Et un "antisémite" de plus. "Antisémite" entre guillemets, notez bien. Pour avoir déclaré : "les athlètes israéliens ne sont pas les bienvenus aux JO", et ajouté "je souhaite des poursuites contre les Franco-israéliens qui ont complices de crimes de guerre", le député LFI Thomas Portes a été la cible d'une salve d'accusations d'antisémitisme, en provenance du gouvernement démissionnaire, de la droite, de l'extrême-droite, du PCF, et bien entendu du CRIF et de la LICRA (qui a annoncé son intention de porter plainte). 

Qu'importe si mentionner "les athlètes israéliens" n'est pas mentionner les Juifs en général. Qu'importe si le Quai d'Orsay lui-même a rappelé en mars dernier que la Justice française était compétente "pour connaître des crimes commis par des ressortissants français à l'étranger", alors qu'une première enquête était ouverte contre un militaire franco-israélien accusé de tortures. L'accusation d'antisémitisme ne fait pas le détail. Et il ne faut pas compter sur les intervieweurs des chaînes d'info pour ces rappels factuels élémentaires (voir cette interview de Gabina Elvaz, vice-présidente de la LICRA, sur BFM).

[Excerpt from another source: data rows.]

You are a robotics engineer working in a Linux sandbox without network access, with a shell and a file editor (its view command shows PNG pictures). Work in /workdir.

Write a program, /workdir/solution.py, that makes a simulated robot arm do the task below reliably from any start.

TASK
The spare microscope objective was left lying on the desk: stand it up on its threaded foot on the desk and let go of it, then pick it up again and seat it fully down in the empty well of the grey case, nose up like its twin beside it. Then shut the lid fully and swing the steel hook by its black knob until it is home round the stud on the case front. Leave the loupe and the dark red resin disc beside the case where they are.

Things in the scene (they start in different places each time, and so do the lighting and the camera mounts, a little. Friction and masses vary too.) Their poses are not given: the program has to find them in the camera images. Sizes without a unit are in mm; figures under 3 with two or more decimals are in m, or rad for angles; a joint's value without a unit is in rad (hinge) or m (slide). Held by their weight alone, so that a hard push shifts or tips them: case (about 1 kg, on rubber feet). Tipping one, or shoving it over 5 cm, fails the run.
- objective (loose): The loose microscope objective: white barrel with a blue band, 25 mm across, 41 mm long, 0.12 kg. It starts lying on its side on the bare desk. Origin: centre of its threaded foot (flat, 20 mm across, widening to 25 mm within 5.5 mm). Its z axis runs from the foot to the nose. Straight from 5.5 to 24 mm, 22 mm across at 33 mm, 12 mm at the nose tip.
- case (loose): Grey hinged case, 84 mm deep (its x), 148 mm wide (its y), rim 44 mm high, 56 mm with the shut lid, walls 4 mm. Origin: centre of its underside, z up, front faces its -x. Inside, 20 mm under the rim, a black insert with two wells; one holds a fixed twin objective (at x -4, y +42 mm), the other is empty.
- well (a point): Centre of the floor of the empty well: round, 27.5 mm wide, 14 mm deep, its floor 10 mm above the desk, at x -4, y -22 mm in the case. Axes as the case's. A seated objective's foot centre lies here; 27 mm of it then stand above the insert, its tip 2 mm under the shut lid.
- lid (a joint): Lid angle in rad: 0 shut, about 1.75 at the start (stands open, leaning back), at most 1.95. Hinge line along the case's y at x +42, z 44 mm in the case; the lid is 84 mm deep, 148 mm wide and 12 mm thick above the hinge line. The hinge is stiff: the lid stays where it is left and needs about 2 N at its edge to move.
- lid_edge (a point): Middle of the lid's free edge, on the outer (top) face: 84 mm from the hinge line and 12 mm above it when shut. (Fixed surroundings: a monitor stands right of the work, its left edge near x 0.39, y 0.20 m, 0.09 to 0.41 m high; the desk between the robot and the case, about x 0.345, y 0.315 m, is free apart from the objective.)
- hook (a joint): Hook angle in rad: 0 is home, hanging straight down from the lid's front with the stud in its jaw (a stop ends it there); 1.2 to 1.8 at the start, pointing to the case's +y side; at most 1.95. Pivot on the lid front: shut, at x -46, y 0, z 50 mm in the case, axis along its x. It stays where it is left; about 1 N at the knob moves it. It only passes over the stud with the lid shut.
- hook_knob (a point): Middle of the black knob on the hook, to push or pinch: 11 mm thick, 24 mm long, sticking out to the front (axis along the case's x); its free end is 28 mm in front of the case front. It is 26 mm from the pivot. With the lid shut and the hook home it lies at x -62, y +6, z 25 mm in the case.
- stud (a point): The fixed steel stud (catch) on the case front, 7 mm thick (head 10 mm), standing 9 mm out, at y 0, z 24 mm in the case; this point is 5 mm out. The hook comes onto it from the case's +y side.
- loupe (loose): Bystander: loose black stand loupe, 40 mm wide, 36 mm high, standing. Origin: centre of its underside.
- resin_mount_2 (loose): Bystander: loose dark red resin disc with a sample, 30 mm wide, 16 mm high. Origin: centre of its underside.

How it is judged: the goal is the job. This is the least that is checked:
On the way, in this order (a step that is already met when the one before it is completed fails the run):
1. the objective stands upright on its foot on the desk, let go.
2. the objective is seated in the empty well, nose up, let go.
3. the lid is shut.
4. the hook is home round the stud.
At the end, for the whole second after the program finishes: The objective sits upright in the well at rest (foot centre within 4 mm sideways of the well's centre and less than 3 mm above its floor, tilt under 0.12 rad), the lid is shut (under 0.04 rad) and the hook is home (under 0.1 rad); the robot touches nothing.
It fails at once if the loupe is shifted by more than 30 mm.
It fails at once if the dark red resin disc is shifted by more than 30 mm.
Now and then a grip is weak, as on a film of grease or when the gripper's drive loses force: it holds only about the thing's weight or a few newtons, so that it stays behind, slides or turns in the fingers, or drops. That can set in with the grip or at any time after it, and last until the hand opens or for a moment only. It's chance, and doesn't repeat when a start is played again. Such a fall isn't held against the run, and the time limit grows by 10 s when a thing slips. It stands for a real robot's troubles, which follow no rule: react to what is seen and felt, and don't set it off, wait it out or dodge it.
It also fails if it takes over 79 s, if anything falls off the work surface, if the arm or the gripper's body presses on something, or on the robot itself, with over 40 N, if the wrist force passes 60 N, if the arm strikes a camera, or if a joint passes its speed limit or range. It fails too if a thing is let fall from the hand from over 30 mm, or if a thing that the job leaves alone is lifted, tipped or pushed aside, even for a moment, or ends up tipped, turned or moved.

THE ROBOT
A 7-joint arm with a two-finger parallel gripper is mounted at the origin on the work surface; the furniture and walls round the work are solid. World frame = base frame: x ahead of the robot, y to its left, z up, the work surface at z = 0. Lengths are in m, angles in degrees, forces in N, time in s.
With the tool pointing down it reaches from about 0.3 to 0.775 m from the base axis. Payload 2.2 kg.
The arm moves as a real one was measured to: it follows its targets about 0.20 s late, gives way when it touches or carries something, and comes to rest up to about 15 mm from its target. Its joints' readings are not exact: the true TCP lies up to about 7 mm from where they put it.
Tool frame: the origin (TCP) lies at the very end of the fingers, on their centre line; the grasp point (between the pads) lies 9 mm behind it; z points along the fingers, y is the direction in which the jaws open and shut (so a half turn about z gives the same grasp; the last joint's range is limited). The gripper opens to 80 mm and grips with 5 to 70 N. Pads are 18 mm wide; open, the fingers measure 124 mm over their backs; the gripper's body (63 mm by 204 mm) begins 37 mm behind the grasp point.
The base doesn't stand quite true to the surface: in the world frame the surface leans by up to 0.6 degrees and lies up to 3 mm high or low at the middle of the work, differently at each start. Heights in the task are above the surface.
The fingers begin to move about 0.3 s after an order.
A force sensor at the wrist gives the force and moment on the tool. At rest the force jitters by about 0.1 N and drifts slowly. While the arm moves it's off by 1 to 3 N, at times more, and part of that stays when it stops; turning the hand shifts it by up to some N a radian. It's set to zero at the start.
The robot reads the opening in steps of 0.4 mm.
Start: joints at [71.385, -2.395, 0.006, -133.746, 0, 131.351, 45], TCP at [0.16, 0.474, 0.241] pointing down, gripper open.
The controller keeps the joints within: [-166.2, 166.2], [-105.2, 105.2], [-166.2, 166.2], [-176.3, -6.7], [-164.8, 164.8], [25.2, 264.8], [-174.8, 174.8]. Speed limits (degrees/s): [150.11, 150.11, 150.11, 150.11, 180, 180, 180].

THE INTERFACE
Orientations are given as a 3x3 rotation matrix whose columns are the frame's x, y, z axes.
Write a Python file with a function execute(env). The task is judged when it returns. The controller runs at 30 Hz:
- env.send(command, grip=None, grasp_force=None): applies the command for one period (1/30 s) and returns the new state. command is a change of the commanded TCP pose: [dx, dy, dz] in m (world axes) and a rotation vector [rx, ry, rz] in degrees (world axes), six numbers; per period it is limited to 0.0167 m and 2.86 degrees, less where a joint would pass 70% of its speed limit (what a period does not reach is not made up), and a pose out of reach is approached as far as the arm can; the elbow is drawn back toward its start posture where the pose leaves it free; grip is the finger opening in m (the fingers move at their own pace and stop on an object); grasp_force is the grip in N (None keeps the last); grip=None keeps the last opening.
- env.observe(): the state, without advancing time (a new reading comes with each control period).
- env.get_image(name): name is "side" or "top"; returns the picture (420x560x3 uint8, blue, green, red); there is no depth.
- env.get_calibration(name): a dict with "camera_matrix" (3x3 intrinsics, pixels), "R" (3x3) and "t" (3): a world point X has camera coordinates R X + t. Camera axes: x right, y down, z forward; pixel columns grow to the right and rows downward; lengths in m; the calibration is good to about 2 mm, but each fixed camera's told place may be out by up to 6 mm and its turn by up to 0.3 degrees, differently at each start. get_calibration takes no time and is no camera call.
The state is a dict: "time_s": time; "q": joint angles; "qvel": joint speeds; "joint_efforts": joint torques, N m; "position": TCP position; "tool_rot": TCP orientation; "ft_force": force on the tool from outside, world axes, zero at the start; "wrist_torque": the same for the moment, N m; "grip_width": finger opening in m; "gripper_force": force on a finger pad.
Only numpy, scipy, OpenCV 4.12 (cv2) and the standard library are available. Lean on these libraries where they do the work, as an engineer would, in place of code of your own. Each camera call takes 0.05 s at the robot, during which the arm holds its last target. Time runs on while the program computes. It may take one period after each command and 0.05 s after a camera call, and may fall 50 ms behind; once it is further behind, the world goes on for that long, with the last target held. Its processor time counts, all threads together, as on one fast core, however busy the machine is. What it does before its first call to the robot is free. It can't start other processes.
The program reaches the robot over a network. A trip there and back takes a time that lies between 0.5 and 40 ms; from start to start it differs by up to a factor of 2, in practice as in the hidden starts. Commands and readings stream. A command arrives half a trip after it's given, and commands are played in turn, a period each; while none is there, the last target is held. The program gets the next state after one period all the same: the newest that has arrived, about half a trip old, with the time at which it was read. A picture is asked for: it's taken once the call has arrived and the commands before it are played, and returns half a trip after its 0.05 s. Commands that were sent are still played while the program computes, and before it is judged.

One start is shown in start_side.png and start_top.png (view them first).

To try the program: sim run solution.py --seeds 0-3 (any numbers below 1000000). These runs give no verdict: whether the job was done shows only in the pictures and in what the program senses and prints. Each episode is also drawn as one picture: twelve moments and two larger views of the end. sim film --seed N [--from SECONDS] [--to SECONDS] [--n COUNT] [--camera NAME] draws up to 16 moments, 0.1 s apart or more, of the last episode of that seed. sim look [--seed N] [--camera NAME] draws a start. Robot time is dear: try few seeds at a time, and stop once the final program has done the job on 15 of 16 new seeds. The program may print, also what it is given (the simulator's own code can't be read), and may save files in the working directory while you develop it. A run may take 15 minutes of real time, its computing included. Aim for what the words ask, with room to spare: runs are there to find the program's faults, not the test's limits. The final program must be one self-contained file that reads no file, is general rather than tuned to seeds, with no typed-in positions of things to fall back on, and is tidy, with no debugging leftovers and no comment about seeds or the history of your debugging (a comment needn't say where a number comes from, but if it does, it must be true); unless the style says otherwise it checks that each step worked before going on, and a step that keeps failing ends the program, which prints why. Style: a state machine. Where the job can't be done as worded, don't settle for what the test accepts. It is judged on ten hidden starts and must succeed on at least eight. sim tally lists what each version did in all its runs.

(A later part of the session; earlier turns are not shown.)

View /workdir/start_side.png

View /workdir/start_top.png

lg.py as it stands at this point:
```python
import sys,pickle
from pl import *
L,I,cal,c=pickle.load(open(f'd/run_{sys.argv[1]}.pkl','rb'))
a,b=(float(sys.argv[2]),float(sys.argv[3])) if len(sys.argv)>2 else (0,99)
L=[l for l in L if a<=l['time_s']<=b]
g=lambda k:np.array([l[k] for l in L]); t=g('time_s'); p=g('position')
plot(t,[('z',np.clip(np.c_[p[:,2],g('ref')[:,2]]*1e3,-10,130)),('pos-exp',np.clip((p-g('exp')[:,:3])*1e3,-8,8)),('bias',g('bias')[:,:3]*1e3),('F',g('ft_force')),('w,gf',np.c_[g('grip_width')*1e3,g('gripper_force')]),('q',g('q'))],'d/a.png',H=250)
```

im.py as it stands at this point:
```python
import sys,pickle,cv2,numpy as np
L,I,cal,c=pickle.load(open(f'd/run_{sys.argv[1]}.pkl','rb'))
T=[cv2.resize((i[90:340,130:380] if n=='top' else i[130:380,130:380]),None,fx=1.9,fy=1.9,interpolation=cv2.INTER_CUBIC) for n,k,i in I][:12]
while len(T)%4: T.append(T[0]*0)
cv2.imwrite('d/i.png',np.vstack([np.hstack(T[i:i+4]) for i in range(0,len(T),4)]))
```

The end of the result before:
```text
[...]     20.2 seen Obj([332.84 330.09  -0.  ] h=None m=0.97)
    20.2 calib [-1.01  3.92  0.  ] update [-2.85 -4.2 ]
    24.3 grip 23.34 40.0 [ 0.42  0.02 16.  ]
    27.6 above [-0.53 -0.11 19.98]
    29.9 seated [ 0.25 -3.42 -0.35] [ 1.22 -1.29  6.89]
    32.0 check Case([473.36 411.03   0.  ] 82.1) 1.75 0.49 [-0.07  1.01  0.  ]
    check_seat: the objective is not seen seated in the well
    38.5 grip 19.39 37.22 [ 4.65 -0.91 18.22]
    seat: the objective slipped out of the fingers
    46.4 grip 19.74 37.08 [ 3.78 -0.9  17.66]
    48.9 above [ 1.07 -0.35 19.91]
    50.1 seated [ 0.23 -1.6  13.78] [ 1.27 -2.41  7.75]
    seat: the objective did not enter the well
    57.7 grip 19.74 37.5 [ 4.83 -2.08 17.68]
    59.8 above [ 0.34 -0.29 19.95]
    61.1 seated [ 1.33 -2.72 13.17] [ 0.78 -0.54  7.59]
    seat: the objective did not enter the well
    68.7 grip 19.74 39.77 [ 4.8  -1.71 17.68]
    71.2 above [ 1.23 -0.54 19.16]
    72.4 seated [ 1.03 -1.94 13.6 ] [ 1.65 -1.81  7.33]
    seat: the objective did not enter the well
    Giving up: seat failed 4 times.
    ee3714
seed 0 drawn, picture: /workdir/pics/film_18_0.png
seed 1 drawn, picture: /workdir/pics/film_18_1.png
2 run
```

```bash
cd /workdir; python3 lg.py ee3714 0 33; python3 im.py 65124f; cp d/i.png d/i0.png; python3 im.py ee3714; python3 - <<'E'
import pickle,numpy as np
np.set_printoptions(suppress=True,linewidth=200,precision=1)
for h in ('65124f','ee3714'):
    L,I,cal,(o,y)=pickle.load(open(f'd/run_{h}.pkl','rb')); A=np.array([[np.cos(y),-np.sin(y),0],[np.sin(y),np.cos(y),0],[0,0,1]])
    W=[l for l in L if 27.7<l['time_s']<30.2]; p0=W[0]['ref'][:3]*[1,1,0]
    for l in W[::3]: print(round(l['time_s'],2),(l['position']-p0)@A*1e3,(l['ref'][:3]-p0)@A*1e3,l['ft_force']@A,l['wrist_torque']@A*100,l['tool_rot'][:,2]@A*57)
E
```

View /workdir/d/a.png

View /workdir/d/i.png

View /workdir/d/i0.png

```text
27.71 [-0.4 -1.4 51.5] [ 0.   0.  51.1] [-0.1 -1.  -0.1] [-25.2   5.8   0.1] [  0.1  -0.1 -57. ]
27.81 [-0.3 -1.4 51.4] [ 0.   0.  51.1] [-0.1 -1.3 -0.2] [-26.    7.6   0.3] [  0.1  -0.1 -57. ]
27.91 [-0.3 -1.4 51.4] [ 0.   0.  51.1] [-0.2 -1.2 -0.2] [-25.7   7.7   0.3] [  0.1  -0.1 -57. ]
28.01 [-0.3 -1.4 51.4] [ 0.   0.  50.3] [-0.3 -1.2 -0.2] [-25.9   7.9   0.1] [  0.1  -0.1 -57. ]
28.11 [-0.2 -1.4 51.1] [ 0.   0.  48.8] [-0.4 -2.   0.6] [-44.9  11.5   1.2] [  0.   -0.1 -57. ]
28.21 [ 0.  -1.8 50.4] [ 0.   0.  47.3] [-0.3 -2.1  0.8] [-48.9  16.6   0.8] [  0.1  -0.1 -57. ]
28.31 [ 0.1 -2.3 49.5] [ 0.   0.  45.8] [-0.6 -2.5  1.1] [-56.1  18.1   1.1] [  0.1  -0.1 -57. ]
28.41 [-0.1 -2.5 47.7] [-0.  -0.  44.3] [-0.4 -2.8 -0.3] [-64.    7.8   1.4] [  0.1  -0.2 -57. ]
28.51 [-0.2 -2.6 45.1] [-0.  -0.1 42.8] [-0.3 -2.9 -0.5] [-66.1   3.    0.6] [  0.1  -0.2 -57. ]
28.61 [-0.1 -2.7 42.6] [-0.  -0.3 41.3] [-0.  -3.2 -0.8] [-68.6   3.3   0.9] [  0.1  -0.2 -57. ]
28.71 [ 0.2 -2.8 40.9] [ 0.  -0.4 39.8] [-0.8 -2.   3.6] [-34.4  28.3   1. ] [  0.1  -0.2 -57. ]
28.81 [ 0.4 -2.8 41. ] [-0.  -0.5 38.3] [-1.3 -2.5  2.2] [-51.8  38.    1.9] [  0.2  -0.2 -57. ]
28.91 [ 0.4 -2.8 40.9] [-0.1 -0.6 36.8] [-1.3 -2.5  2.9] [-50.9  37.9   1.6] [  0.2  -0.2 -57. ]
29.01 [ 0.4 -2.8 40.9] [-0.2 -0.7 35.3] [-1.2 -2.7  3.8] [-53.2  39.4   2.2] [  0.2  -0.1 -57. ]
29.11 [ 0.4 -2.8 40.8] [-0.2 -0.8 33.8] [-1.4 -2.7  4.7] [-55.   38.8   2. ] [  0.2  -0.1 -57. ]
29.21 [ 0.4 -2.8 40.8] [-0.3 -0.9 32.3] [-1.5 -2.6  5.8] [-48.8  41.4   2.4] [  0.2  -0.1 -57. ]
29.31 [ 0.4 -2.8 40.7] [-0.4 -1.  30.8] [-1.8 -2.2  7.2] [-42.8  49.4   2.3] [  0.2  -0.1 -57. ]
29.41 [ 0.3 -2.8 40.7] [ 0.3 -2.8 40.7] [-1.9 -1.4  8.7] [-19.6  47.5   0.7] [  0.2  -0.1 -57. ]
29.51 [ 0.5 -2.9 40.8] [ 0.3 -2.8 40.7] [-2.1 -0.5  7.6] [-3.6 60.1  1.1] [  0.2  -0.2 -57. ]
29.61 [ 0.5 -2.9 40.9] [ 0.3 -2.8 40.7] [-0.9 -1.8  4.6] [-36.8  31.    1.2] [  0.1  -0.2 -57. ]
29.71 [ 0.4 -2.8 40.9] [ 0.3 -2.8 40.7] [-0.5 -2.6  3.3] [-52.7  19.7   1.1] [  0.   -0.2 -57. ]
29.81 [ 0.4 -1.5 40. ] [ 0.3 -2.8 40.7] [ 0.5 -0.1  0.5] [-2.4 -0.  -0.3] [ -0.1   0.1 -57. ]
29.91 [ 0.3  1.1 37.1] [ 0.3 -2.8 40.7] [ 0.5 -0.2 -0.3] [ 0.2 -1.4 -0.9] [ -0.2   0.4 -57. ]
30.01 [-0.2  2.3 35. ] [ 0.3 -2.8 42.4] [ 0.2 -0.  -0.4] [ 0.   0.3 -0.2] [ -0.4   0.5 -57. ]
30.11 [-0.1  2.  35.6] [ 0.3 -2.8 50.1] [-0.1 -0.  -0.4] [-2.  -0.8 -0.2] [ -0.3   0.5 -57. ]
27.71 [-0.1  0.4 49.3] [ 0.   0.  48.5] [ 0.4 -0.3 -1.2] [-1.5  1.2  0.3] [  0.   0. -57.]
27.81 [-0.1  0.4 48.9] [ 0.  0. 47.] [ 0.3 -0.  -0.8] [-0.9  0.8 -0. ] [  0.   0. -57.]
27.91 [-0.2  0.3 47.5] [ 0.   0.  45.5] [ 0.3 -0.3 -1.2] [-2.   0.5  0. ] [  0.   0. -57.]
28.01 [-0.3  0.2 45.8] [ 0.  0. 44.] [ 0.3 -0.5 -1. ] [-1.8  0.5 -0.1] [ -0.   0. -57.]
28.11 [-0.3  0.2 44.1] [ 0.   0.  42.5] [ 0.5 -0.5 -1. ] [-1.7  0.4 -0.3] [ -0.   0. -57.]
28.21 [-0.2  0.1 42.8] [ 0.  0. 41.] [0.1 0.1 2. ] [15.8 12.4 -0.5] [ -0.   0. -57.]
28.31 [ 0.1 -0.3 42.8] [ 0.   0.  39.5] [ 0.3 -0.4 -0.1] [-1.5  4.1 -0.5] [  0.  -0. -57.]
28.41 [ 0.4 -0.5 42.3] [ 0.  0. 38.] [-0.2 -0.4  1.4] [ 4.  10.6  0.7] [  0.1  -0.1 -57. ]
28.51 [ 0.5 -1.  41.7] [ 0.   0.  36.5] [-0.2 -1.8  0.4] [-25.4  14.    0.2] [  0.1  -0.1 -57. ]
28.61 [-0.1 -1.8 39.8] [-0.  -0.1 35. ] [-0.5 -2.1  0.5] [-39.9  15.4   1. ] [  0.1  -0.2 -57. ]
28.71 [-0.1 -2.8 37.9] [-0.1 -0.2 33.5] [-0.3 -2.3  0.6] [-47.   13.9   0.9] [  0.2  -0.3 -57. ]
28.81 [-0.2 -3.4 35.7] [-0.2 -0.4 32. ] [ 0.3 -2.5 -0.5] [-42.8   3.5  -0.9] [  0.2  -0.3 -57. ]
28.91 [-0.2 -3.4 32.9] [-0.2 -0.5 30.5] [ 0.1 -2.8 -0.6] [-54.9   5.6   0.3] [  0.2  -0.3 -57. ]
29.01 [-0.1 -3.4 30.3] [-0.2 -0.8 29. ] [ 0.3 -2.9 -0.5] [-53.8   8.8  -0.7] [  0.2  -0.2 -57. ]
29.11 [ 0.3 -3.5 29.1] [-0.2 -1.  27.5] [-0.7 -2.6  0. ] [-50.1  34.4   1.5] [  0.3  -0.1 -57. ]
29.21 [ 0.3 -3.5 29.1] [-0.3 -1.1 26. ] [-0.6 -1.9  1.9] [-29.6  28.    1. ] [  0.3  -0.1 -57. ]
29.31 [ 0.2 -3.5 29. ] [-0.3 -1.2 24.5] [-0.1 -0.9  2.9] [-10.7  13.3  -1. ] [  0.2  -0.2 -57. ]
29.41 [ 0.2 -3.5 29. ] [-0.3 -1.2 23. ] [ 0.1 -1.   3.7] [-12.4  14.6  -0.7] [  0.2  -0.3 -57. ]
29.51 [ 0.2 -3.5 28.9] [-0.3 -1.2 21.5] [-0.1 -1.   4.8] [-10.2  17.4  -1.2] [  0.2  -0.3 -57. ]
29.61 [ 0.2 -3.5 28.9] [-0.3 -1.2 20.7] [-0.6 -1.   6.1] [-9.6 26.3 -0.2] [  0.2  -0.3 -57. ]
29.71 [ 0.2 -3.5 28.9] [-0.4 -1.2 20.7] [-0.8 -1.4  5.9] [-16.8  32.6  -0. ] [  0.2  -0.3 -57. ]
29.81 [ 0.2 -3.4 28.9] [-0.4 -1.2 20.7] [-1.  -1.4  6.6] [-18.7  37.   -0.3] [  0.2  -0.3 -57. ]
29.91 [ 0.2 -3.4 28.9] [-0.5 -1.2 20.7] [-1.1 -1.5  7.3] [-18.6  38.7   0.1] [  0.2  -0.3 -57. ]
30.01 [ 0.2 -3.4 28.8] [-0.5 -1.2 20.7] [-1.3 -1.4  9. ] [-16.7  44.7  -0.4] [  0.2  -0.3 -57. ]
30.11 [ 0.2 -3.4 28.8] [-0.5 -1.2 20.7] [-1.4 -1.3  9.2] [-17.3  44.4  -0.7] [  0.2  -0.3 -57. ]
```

Critiquer publiquement Israël depuis le 7 octobre, ses dirigeants ouvertement génocidaires, son armée, ses soutiens internationaux, c'est s'exposer automatiquement à un procès politico-médiatique d'antisémitisme. "Antisémites", selon le gouvernement israélien, la Cour Pénale Internationale, la Cour Internationale de Justice, l'UNRWA, l'ONU elle-même. Un procès dans lequel toute argumentation juridique ou politique sont d'avance inaudibles. Je n'insiste pas. La chose est régulièrement documentée ici-même.

coup d'arrêt ?

Pourtant, un coup d'arrêt a peut-être été marqué. Discrètement, sans faire encore effraction dans la conversation médiatique mainstream, mais particulièrement efficace. L'autrice de cette intervention n'est ni élue, ni journaliste, ni écrivaine. C'est l'humoriste Blanche Gardin. L'affaire reste encore semi-souterraine, tout le monde ayant la tête ailleurs, mais ce n'est sans doute que partie remise pour s'épanouir en panique morale confuse, dans laquelle la plupart des participants n'auront pas vu les objets sur lesquels ils s'écharperont. Je vous les résume, pour que vous ne restiez pas idiots quand on vous en parlera sur la plage.

À l'origine, donc, un sketch de Blanche Gardin, humoriste, et de son collègue humoriste Aymeric Lompret, un sketch de sept minutes, interprété le 1er juillet dans le théâtre parisien de La Cigale (après un refus du théâtre du Châtelet sur pression de la Mairie de Paris), dans le cadre d'une soirée Intitulée Voices for Gaza, organisée par le collectif La culture pour un cessez-le-feu. La recette doit en être versée à l'ONG Medical Aid for Palestinians. Au programme, un casting de luxe, dont les chanteuses Angèle, Zaho de Sagazan, Pomme et les deux humoristes, donc, Gardin et Lompret (fraichement démissionnaire de France Inter, en solidarité avec Guillaume Meurice). 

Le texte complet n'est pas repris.